L’exposition a pour ambition d’être le regard optimiste d’une société qui a fait du discours de l’austérité et de la contenance sa propre image. L’architecture se dévoile avec fierté en oubliant les excès qui l’ont poussée dans cette frénésie immobilière décadente. Cette contribution, fruit d’une collaboration imposée entre deux architectes engagés, interroge les principes économiques et formels dont s’est nourrie la construction européenne récente.
Dans un dédale de livres, magazines et catalogues, Carlos Quintans nous reçoit dans son atelier de La Corogne situé dans une unité d’habitation moderne projetée à la fin des années soixante par l’architecte d’avant-garde, José Antonio Corrales.

L’énoncé du pavillon est intimement lié à son processus de conception. Comment avez-vous reçu le mandat pour le pavillon?
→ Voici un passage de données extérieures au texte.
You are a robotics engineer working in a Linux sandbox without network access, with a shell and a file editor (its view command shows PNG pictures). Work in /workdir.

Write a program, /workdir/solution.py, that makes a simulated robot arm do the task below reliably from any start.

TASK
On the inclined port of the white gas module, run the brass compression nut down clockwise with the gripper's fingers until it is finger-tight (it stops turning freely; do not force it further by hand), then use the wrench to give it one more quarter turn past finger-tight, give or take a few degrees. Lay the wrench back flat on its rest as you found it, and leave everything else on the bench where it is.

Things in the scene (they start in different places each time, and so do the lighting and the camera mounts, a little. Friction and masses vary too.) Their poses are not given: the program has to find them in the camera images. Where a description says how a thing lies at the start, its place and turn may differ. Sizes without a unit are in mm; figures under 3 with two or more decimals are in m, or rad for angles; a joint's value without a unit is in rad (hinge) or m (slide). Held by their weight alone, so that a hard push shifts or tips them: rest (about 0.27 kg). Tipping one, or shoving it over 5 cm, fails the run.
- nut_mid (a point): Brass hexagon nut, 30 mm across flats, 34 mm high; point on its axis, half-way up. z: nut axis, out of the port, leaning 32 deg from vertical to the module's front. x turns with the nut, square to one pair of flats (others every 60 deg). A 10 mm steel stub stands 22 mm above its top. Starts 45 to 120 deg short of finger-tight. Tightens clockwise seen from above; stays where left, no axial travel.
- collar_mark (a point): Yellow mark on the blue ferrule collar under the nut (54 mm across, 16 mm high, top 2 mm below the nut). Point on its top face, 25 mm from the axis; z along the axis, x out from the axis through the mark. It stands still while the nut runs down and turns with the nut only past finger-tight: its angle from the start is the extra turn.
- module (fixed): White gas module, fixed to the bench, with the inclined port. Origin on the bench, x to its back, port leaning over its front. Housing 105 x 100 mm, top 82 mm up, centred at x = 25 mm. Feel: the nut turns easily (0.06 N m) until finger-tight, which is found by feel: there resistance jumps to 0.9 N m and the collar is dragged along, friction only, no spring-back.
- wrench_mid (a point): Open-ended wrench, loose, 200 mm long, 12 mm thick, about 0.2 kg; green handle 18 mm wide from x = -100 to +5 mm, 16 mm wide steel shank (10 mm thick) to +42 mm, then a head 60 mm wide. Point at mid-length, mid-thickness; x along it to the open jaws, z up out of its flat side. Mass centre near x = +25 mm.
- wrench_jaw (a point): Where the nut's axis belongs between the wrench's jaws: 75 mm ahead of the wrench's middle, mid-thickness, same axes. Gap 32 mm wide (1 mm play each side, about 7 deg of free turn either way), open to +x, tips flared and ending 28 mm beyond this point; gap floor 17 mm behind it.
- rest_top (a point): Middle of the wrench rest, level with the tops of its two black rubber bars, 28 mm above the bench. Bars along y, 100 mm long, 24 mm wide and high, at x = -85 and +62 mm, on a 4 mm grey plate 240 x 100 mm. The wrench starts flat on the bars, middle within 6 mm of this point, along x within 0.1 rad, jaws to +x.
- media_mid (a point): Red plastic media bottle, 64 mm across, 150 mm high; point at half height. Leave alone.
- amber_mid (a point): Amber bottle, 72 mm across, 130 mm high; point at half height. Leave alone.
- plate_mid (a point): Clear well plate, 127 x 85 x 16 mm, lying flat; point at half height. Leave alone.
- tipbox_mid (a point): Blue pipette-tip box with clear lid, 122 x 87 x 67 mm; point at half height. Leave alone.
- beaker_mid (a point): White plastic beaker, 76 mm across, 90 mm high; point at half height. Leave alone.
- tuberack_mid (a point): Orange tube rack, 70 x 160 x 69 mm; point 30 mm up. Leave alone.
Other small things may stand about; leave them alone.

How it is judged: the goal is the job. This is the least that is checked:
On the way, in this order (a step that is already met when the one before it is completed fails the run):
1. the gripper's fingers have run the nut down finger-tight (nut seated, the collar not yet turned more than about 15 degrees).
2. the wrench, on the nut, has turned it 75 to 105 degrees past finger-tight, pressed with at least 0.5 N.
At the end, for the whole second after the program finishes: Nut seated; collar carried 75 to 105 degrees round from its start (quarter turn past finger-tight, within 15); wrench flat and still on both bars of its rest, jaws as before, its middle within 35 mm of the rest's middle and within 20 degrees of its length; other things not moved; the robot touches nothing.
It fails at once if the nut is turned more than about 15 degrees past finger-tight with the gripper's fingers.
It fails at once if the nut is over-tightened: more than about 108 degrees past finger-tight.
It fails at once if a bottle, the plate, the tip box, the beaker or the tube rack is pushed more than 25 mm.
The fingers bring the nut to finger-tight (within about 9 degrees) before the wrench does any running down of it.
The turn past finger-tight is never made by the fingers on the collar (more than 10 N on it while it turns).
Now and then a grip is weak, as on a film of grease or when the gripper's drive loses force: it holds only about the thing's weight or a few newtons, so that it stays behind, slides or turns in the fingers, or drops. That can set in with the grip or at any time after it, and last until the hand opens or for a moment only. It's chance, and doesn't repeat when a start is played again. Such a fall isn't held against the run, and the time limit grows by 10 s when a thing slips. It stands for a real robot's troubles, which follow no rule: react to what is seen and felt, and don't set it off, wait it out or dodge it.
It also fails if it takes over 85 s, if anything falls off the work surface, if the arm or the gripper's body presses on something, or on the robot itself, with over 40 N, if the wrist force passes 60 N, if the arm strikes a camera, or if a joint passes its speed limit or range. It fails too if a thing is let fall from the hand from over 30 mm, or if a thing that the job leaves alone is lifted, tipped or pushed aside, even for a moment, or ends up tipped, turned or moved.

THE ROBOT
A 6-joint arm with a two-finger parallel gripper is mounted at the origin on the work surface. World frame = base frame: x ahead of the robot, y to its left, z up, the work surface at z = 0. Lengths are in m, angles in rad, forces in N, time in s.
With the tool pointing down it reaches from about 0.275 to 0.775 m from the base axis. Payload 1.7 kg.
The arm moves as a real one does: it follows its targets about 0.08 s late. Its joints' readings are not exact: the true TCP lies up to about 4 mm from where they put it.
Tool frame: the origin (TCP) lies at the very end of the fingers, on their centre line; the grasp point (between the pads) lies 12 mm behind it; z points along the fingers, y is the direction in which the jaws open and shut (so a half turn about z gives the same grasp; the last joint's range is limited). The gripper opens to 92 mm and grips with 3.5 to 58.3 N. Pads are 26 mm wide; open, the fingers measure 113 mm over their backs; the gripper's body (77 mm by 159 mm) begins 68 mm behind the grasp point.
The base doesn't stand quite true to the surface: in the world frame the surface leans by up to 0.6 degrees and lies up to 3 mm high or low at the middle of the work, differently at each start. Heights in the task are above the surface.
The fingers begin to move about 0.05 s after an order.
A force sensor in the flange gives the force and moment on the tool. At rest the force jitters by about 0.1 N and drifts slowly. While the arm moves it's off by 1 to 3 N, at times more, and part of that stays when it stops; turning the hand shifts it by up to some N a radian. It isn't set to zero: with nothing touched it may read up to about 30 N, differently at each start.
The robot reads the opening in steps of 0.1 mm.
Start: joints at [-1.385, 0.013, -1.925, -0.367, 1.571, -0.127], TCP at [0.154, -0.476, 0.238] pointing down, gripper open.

Carlos Quintans: Iñaqui Carnicero et moi-même avons participé, avec nos équipes respectives, au concours de la biennale d’architecture et d’urbanisme espagnole 2015. Nous sommes tous deux arrivés finalistes. Pour des raisons budgétaires, le ministère du développement espagnol s’est vu dans l’impossibilité d’organiser un deuxième concours pour le commissariat du pavillon espagnol à Venise et décida de repêcher parmi toutes les candidatures les propositions qui se prêtaient le mieux au thème proposé par Alejandro Aravena. C’est ainsi que le ministère nous proposa de travailler ensemble et de devenir co-commissaires du Pavillon espagnol. Nous avons reçu la nouvelle en décembre 2015 et une semaine plus tard nous avions rendez-vous avec Alejandro Aravena pour comprendre le cadre imaginé pour la biennale de Venise 2016.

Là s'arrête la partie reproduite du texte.